Ce chiffre est une gifle. Ensuite, il faut voir comment, effectivement, il est calculé dans le détail. Encore une fois, c'est une projection. Il y a d'abord, dans un premier temps, les conséquences de l'épidémie actuelle qu' il ne faut pas du tout minorer, c'est-à-dire qu'on est encore dans une phase active de la crise et on ne mesure pas toutes les conséquences sismiques de cette épidémie. Le bilan final va être évidemment catastrophique pour les jeunes, pour les emplois précaires, pour ceux qui sont mal logés, pour ceux qui ont éventuellement perdu leur emploi, pour ceux qui ont été désocialisés.
Mais est-ce uniquement l'effet de la crise ou c'est aussi parce qu'on va être remplacés par des robots ?

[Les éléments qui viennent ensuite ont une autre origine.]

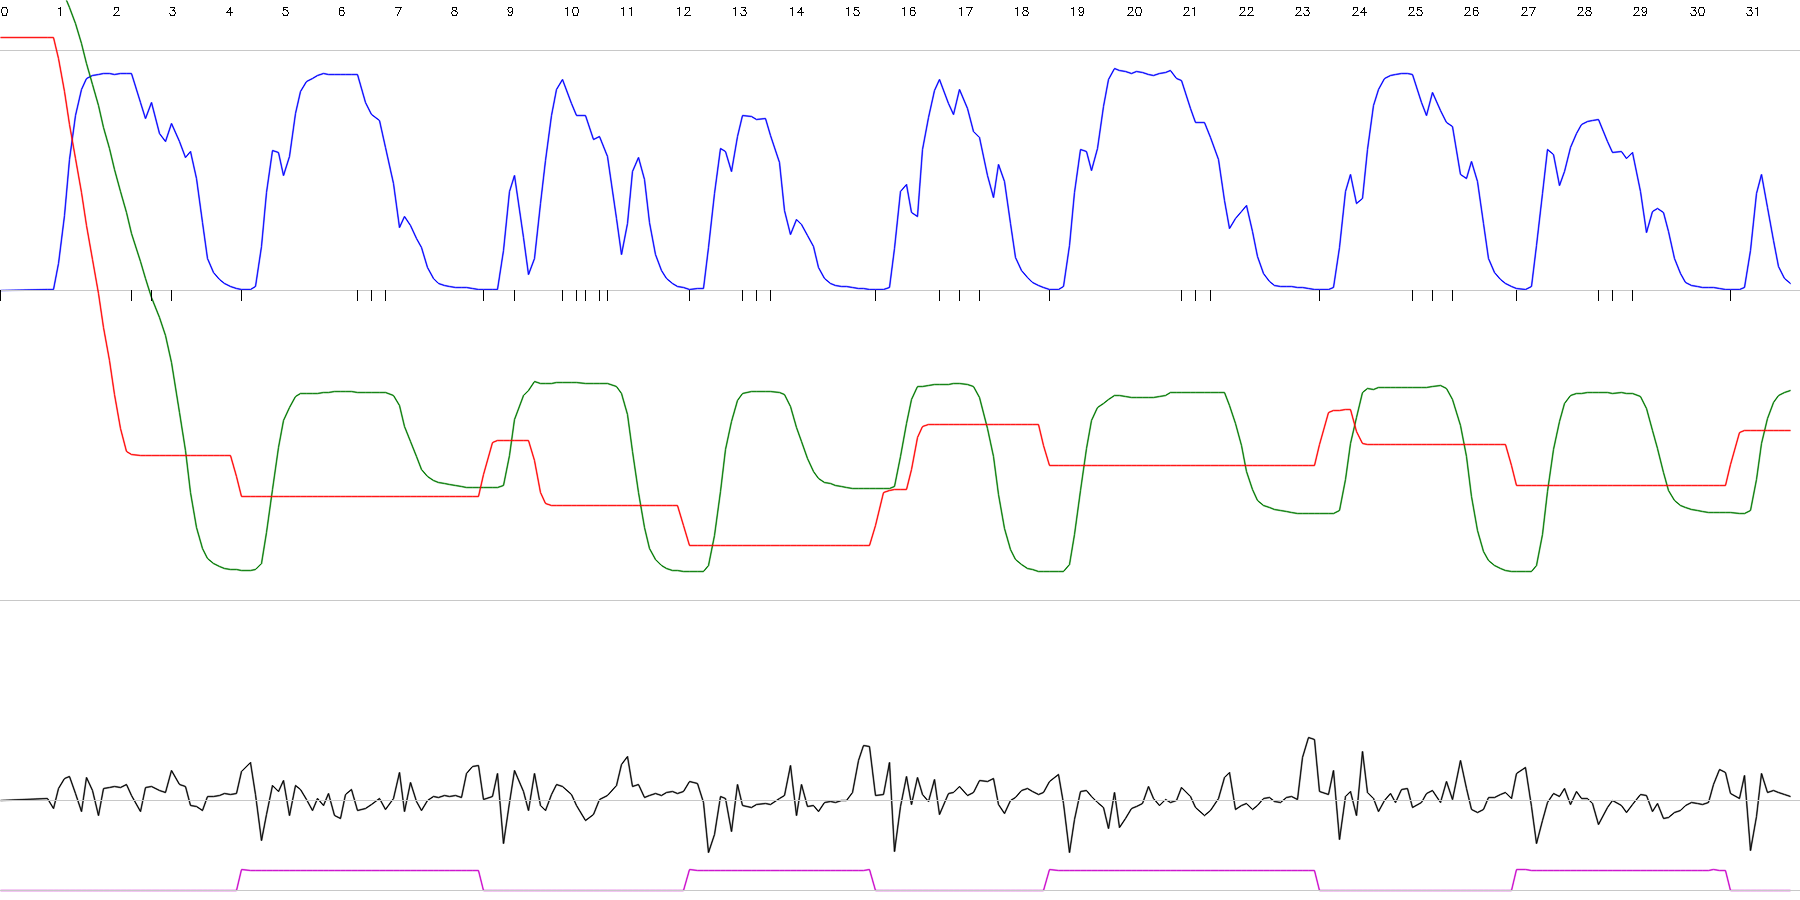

C'est la deuxième phase. C'est évident qu'il va y avoir une sorte de nouvelle révolution industrielle qui va laisser beaucoup de monde sur le carreau. Cette automatisation d'un certain nombre d'emplois, elle ne va pas être refusée par les pays. C'est impossible. Et la question est aussi liée, évidemment, à la démographie. Je tiens à insister là-dessus parce que c'est vraiment un point important. Ce qui est particulièrement intéressant dans ce rapport, c'est qu'il combine les disciplines. La plupart du temps quand vous lisez des rapports prospectifs sur l'avenir, en gros, c'est uniquement sur l'évolution de la démographie mondiale ou l'évolution de l'économie mondiale. Et là, la communauté du renseignement américain lie toutes ces disciplines. Elle montre qu'il y a une logique, que la démographie influe sur l'économie, que l'automatisation et le progrès technologique va influer aussi sur les autres domaines.